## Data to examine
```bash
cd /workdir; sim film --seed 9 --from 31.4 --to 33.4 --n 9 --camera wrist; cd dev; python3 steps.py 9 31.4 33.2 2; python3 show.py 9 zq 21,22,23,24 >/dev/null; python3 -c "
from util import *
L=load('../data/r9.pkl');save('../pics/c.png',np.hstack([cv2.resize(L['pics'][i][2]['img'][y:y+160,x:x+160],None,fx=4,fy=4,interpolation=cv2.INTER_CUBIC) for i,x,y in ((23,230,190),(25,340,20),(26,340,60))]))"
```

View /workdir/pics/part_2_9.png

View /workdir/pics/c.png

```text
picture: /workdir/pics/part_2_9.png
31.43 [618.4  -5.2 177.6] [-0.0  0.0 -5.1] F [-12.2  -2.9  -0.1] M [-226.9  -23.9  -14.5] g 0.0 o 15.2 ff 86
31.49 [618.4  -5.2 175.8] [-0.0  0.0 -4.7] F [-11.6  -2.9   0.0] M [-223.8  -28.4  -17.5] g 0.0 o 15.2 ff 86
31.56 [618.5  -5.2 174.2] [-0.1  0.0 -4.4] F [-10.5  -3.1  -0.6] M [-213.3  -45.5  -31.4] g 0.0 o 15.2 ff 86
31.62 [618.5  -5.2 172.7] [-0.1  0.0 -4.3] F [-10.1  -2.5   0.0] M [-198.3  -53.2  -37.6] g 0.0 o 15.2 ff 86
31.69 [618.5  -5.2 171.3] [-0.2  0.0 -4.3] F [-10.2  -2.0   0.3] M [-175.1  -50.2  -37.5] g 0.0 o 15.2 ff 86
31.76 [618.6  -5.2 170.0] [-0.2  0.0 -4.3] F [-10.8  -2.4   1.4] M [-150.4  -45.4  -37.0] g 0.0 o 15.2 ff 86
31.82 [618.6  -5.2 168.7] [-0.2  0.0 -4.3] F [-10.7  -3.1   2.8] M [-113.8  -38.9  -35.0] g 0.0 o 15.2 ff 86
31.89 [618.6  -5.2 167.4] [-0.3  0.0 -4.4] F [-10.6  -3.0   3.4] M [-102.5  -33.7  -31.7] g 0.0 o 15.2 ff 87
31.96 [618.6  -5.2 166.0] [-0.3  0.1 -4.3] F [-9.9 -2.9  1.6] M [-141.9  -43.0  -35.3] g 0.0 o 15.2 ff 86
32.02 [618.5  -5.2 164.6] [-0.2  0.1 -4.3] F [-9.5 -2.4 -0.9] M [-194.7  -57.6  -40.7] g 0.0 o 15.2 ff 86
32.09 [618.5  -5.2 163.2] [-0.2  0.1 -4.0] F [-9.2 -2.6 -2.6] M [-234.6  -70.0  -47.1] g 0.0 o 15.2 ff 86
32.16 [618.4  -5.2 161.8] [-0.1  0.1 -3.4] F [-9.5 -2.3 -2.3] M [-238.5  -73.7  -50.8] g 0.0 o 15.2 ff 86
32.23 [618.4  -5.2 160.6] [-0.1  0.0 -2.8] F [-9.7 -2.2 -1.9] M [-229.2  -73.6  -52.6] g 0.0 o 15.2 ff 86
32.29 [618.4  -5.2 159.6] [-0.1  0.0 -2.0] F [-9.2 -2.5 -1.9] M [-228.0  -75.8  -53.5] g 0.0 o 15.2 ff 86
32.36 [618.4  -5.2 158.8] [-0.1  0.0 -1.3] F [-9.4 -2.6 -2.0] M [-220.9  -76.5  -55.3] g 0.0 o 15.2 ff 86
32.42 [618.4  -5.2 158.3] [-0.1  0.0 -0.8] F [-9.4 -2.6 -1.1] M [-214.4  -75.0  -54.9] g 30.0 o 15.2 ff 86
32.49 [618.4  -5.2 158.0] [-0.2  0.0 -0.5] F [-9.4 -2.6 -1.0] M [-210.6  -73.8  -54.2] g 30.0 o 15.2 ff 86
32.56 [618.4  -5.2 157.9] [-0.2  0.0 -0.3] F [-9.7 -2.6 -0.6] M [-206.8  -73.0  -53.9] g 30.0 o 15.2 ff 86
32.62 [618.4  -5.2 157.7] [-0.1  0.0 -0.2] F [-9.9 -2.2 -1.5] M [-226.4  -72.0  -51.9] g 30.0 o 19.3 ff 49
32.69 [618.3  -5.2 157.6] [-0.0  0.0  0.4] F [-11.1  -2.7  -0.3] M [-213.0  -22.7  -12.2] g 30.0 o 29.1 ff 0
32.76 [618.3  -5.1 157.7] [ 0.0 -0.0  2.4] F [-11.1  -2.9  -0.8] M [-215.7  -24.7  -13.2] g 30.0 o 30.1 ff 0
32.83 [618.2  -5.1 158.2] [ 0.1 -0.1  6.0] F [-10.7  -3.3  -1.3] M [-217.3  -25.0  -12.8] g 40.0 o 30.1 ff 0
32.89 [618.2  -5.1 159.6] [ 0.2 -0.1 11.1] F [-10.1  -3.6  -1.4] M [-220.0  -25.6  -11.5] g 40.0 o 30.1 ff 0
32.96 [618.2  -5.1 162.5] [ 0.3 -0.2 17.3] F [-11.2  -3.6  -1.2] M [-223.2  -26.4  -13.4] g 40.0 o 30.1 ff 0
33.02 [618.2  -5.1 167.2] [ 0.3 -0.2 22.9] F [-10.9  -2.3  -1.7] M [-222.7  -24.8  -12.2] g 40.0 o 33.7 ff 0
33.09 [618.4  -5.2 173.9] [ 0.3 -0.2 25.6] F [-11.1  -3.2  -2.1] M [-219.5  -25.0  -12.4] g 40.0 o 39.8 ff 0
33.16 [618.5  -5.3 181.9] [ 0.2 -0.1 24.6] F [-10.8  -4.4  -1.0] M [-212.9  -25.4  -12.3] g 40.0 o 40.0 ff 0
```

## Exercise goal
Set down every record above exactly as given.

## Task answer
```bash
cd /workdir; sim film --seed 9 --from 31.4 --to 33.4 --n 9 --camera wrist; cd dev; python3 steps.py 9 31.4 33.2 2; python3 show.py 9 zq 21,22,23,24 >/dev/null; python3 -c "
from util import *
L=load('../data/r9.pkl');save('../pics/c.png',np.hstack([cv2.resize(L['pics'][i][2]['img'][y:y+160,x:x+160],None,fx=4,fy=4,interpolation=cv2.INTER_CUBIC) for i,x,y in ((23,230,190),(25,340,20),(26,340,60))]))"
```

View /workdir/pics/part_2_9.png

View /workdir/pics/c.png

```text
picture: /workdir/pics/part_2_9.png
31.43 [618.4  -5.2 177.6] [-0.0  0.0 -5.1] F [-12.2  -2.9  -0.1] M [-226.9  -23.9  -14.5] g 0.0 o 15.2 ff 86
31.49 [618.4  -5.2 175.8] [-0.0  0.0 -4.7] F [-11.6  -2.9   0.0] M [-223.8  -28.4  -17.5] g 0.0 o 15.2 ff 86
31.56 [618.5  -5.2 174.2] [-0.1  0.0 -4.4] F [-10.5  -3.1  -0.6] M [-213.3  -45.5  -31.4] g 0.0 o 15.2 ff 86
31.62 [618.5  -5.2 172.7] [-0.1  0.0 -4.3] F [-10.1  -2.5   0.0] M [-198.3  -53.2  -37.6] g 0.0 o 15.2 ff 86
31.69 [618.5  -5.2 171.3] [-0.2  0.0 -4.3] F [-10.2  -2.0   0.3] M [-175.1  -50.2  -37.5] g 0.0 o 15.2 ff 86
31.76 [618.6  -5.2 170.0] [-0.2  0.0 -4.3] F [-10.8  -2.4   1.4] M [-150.4  -45.4  -37.0] g 0.0 o 15.2 ff 86
31.82 [618.6  -5.2 168.7] [-0.2  0.0 -4.3] F [-10.7  -3.1   2.8] M [-113.8  -38.9  -35.0] g 0.0 o 15.2 ff 86
31.89 [618.6  -5.2 167.4] [-0.3  0.0 -4.4] F [-10.6  -3.0   3.4] M [-102.5  -33.7  -31.7] g 0.0 o 15.2 ff 87
31.96 [618.6  -5.2 166.0] [-0.3  0.1 -4.3] F [-9.9 -2.9  1.6] M [-141.9  -43.0  -35.3] g 0.0 o 15.2 ff 86
32.02 [618.5  -5.2 164.6] [-0.2  0.1 -4.3] F [-9.5 -2.4 -0.9] M [-194.7  -57.6  -40.7] g 0.0 o 15.2 ff 86
32.09 [618.5  -5.2 163.2] [-0.2  0.1 -4.0] F [-9.2 -2.6 -2.6] M [-234.6  -70.0  -47.1] g 0.0 o 15.2 ff 86
32.16 [618.4  -5.2 161.8] [-0.1  0.1 -3.4] F [-9.5 -2.3 -2.3] M [-238.5  -73.7  -50.8] g 0.0 o 15.2 ff 86
32.23 [618.4  -5.2 160.6] [-0.1  0.0 -2.8] F [-9.7 -2.2 -1.9] M [-229.2  -73.6  -52.6] g 0.0 o 15.2 ff 86
32.29 [618.4  -5.2 159.6] [-0.1  0.0 -2.0] F [-9.2 -2.5 -1.9] M [-228.0  -75.8  -53.5] g 0.0 o 15.2 ff 86
32.36 [618.4  -5.2 158.8] [-0.1  0.0 -1.3] F [-9.4 -2.6 -2.0] M [-220.9  -76.5  -55.3] g 0.0 o 15.2 ff 86
32.42 [618.4  -5.2 158.3] [-0.1  0.0 -0.8] F [-9.4 -2.6 -1.1] M [-214.4  -75.0  -54.9] g 30.0 o 15.2 ff 86
32.49 [618.4  -5.2 158.0] [-0.2  0.0 -0.5] F [-9.4 -2.6 -1.0] M [-210.6  -73.8  -54.2] g 30.0 o 15.2 ff 86
32.56 [618.4  -5.2 157.9] [-0.2  0.0 -0.3] F [-9.7 -2.6 -0.6] M [-206.8  -73.0  -53.9] g 30.0 o 15.2 ff 86
32.62 [618.4  -5.2 157.7] [-0.1  0.0 -0.2] F [-9.9 -2.2 -1.5] M [-226.4  -72.0  -51.9] g 30.0 o 19.3 ff 49
32.69 [618.3  -5.2 157.6] [-0.0  0.0  0.4] F [-11.1  -2.7  -0.3] M [-213.0  -22.7  -12.2] g 30.0 o 29.1 ff 0
32.76 [618.3  -5.1 157.7] [ 0.0 -0.0  2.4] F [-11.1  -2.9  -0.8] M [-215.7  -24.7  -13.2] g 30.0 o 30.1 ff 0
32.83 [618.2  -5.1 158.2] [ 0.1 -0.1  6.0] F [-10.7  -3.3  -1.3] M [-217.3  -25.0  -12.8] g 40.0 o 30.1 ff 0
32.89 [618.2  -5.1 159.6] [ 0.2 -0.1 11.1] F [-10.1  -3.6  -1.4] M [-220.0  -25.6  -11.5] g 40.0 o 30.1 ff 0
32.96 [618.2  -5.1 162.5] [ 0.3 -0.2 17.3] F [-11.2  -3.6  -1.2] M [-223.2  -26.4  -13.4] g 40.0 o 30.1 ff 0
33.02 [618.2  -5.1 167.2] [ 0.3 -0.2 22.9] F [-10.9  -2.3  -1.7] M [-222.7  -24.8  -12.2] g 40.0 o 33.7 ff 0
33.09 [618.4  -5.2 173.9] [ 0.3 -0.2 25.6] F [-11.1  -3.2  -2.1] M [-219.5  -25.0  -12.4] g 40.0 o 39.8 ff 0
33.16 [618.5  -5.3 181.9] [ 0.2 -0.1 24.6] F [-10.8  -4.4  -1.0] M [-212.9  -25.4  -12.3] g 40.0 o 40.0 ff 0
```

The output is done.